Depuis son arrivée à Hollywood, ce maître du cinéma australien est un devenu un artisan habile, capable du meilleur ("Witness"), comme du pire ("Le cercle des poètes disparus", "État second"). Ce trekking movie suit tous les sentiers balisés de l’académisme à Oscars : "grand" sujet, imagerie Nouvelles frontières, surjeu (Colin Farrell), dénouement édifiant (un bed and breakfast chez nos amis Tibétains !). Que le récit soit adapté d’un roman à succès tiré d’un fait réel nous fait une aussi belle jambe que les protagonistes.

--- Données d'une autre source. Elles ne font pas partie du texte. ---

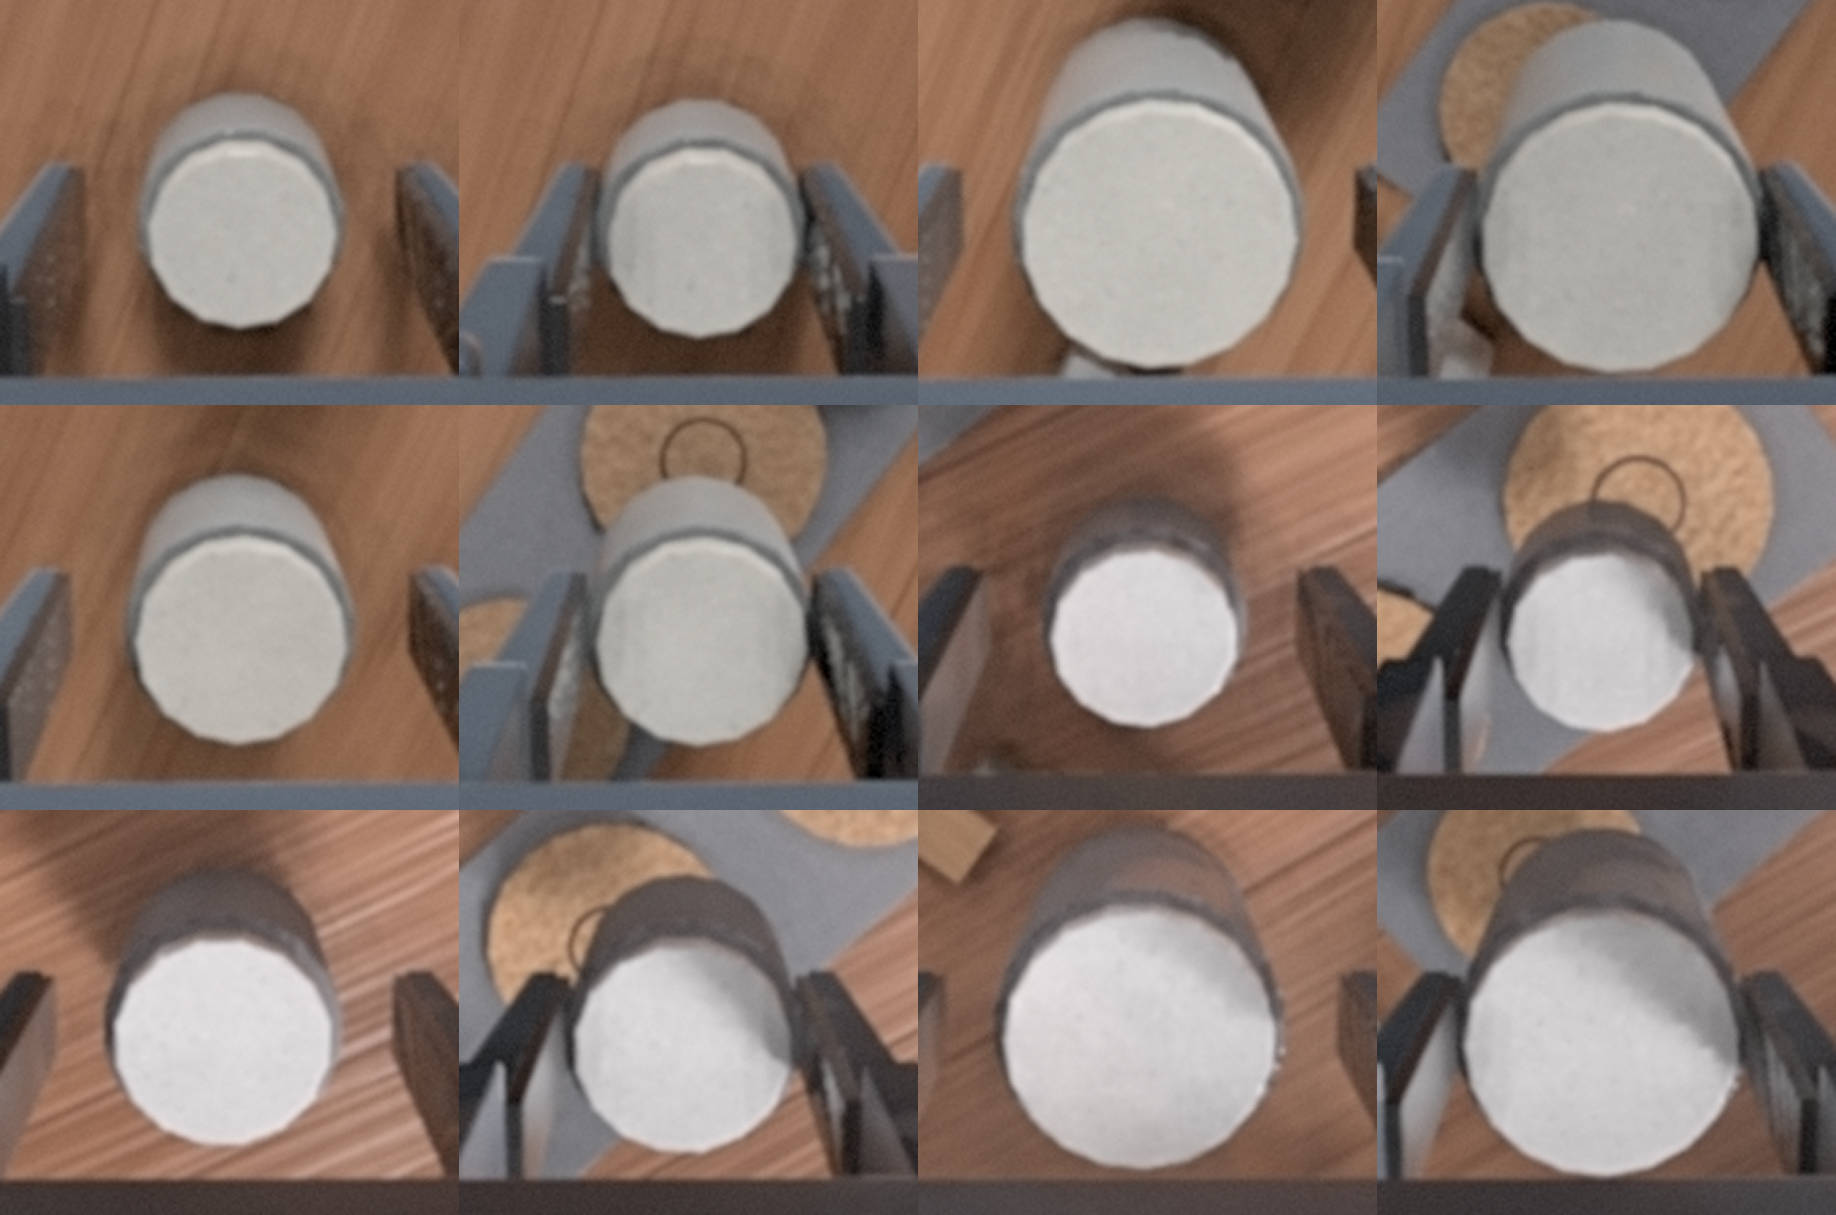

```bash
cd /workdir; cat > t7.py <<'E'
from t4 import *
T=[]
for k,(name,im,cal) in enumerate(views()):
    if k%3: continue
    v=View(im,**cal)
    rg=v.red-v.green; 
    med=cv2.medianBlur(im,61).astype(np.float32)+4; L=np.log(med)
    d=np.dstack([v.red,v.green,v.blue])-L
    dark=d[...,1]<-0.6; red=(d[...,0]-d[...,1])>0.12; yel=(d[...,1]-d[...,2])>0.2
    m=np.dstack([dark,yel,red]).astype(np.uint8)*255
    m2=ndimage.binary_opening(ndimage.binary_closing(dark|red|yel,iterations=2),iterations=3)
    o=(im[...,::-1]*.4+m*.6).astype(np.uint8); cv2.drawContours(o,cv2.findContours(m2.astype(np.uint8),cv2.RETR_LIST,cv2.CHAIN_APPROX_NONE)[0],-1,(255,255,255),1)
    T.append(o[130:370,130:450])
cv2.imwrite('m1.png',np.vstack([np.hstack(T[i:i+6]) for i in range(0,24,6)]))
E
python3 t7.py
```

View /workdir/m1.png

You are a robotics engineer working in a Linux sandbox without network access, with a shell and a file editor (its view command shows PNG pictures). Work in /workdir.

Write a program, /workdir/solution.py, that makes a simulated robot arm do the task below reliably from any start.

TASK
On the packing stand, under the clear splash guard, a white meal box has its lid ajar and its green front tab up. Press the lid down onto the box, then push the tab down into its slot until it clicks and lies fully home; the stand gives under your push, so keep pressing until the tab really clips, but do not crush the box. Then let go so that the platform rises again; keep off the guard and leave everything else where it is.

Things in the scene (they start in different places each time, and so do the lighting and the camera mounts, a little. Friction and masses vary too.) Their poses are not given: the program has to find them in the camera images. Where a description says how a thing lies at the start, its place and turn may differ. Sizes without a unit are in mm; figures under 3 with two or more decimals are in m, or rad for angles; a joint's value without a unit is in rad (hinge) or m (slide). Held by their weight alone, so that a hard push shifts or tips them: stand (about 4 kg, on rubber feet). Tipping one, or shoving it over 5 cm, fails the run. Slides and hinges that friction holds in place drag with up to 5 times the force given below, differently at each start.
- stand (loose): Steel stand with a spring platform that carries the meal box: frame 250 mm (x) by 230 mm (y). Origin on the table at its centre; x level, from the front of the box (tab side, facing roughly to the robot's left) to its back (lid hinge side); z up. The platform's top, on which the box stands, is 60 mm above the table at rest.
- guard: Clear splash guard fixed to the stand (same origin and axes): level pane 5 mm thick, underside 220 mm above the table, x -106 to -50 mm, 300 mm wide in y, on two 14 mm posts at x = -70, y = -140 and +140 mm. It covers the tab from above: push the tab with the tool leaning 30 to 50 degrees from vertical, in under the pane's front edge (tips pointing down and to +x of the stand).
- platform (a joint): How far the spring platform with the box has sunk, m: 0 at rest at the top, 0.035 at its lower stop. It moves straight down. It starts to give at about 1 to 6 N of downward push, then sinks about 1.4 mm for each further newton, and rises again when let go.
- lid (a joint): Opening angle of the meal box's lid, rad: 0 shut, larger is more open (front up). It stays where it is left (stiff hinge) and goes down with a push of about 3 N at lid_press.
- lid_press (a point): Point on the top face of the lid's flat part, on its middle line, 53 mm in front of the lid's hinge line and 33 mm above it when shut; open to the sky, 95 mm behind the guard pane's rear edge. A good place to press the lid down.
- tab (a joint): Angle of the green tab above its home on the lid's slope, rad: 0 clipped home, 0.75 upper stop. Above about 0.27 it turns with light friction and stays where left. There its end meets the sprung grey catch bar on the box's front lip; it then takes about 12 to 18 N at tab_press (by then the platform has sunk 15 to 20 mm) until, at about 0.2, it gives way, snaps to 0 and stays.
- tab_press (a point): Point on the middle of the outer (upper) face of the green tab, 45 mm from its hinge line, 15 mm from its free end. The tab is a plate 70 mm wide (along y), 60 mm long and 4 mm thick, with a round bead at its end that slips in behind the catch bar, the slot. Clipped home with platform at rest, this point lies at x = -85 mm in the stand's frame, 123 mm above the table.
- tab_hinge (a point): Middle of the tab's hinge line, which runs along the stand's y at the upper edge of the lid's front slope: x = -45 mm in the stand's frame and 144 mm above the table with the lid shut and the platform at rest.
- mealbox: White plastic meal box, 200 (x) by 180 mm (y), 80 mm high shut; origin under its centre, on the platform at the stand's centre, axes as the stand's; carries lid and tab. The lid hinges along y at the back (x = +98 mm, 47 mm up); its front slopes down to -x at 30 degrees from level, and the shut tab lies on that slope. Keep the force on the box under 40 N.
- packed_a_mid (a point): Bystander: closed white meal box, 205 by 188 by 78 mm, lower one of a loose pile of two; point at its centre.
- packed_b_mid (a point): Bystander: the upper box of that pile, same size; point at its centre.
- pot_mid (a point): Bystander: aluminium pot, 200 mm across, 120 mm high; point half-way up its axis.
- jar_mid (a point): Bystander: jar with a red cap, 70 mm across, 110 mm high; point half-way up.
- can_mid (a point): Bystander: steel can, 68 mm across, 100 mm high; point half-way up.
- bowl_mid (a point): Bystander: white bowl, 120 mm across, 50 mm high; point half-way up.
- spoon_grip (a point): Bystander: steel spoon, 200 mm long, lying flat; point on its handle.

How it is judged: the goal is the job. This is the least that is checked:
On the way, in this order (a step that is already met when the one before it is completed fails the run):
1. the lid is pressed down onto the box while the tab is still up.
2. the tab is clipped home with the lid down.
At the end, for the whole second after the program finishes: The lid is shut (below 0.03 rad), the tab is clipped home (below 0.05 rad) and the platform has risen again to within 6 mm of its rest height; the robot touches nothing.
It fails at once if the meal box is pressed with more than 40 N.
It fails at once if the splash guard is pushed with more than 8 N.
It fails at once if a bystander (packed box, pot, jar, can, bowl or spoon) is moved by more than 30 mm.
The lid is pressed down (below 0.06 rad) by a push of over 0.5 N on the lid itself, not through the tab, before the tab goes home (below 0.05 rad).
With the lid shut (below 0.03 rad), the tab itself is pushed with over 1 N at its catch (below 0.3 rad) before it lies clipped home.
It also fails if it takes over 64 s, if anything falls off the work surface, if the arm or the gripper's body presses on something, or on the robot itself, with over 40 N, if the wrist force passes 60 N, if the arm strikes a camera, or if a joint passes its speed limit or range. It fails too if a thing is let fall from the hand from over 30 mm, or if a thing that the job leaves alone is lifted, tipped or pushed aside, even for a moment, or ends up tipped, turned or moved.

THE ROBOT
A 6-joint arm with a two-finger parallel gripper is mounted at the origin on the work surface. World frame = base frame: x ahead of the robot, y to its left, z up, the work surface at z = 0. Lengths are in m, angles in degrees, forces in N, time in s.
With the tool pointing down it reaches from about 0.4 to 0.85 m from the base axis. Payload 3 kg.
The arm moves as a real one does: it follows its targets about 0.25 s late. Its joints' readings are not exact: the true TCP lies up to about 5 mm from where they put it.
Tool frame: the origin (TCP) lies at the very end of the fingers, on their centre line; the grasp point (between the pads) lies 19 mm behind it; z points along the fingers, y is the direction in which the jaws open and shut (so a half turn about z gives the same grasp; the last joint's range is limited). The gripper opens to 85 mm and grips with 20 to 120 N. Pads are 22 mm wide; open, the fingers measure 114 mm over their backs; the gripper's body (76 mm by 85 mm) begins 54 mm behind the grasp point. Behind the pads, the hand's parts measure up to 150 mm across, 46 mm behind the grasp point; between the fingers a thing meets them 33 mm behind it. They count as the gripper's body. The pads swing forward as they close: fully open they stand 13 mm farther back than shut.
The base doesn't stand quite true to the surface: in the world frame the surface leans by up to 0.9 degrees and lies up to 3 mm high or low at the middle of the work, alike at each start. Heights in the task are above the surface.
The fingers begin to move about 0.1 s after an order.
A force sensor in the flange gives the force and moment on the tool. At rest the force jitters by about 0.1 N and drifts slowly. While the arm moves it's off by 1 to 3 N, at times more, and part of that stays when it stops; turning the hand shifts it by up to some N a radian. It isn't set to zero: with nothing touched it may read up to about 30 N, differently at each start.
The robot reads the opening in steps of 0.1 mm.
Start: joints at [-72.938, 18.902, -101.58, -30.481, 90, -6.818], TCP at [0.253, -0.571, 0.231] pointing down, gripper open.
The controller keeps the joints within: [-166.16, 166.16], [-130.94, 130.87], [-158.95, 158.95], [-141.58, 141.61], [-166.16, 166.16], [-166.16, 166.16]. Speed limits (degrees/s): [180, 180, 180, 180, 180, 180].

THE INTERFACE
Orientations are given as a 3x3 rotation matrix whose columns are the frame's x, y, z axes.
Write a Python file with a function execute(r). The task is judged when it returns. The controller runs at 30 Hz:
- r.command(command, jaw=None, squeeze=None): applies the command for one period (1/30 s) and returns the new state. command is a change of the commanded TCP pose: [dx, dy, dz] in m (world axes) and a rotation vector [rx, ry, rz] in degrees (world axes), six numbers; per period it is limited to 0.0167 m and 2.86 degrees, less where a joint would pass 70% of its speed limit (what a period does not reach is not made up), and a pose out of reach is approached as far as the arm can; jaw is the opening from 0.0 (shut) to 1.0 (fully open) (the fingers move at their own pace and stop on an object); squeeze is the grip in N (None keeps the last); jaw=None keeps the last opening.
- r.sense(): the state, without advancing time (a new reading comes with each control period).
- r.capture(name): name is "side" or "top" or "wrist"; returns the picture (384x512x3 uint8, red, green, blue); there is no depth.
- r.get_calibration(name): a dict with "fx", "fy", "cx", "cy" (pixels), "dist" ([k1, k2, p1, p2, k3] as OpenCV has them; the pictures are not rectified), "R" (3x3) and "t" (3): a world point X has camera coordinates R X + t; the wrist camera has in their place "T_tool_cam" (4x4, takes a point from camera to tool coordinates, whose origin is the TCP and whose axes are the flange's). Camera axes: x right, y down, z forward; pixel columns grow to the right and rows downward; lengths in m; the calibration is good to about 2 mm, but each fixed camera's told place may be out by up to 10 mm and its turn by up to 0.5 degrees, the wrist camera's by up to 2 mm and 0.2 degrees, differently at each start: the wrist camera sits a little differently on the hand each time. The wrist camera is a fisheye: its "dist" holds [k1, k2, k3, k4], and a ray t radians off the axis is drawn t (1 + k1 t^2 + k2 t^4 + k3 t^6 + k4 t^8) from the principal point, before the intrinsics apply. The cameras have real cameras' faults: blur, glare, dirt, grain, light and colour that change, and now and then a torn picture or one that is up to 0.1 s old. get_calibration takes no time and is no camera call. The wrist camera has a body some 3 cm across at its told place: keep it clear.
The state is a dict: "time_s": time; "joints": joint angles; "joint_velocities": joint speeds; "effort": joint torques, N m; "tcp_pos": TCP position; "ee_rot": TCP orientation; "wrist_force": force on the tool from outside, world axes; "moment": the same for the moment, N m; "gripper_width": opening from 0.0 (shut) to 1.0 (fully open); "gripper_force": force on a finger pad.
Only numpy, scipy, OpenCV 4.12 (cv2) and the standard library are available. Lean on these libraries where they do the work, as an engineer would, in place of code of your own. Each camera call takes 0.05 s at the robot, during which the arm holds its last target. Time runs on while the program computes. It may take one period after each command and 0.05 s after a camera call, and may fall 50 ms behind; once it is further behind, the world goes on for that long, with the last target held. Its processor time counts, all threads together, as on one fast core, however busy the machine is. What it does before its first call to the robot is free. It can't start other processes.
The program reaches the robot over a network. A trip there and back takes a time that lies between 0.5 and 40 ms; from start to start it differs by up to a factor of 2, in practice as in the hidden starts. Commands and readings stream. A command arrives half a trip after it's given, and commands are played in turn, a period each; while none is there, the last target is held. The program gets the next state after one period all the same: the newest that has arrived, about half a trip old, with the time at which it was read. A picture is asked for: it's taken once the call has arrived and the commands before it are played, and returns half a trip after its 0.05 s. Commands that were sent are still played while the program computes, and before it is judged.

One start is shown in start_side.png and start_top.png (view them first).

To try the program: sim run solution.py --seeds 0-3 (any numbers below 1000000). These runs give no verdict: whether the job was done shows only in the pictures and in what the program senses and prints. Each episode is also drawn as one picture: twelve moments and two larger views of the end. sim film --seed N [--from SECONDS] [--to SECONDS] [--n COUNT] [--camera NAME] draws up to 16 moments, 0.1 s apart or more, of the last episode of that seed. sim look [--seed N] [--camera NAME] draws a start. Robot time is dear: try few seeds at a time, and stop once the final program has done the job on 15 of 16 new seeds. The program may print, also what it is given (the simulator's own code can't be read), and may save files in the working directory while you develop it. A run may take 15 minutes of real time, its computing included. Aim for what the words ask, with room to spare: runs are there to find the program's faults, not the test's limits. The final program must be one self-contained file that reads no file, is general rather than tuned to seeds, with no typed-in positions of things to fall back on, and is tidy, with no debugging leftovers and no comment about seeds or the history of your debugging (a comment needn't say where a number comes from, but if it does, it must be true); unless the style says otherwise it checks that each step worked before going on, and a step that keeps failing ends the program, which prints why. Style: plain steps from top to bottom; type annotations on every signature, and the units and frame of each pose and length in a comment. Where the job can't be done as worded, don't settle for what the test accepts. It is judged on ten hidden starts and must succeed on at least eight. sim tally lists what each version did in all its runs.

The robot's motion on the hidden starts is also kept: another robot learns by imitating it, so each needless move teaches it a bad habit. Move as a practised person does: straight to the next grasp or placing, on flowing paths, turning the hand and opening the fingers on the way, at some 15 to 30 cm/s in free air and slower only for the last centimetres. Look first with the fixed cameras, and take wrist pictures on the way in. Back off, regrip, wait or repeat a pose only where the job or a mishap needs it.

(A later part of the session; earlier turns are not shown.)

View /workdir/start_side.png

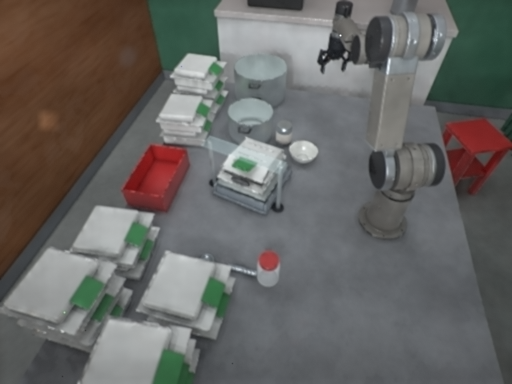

1939 : la Pologne est partagée entre Hitler et Staline… séduisante alternative !!! Dans la partie soviétique, les opposants (réels ou imaginaires !) au régime sont envoyés dans les goulags, conformément à la paranoïa des dictateurs à la brutalité absurde… Et là, le meilleur geôlier, c’est la Sibérie, avec ses 13 millions de km² et ses conditions extrêmes, impitoyable et cruelle même si parfois elle est belle… Une poignée de prisonniers politiques et un de droit commun réussissent à s’échapper et vont faire une promenade de quelques milliers de kilomètres à travers la taïga, le long du lac Baïkal, à travers la Mongolie, le désert de Gobi, l’Himalaya, pour arriver en Inde… Quelques uns sont restés en route, ils ne sont plus que 4 pour voir les champs de thé… Fuir l’enfer pour l’enfer de la faim, de la soif, du froid… c’est ce que raconte le film, une longue série d’épreuves auxquelles on finit presque par s’habituer… cela aurait faire un beau film d’aventures, mais il n’y a pas l’étincelle, la puissance dramatique, les personnages ne sont pas assez fouillés… Ce n’est pas carrément déplaisant, mais c’est trop long et trop plat… à mon avis, bien sûr…
De superbes paysages et un casting proche du fantasme ne réussiront malheureusement pas à nous tirer de cette monotonie dépassant la frontière de l'écran. Ce qui aurait pu être un drame romanesque intense ne sera qu'un film moyen qui s'effacera de nos mémoires aussitôt les lumières rallumées.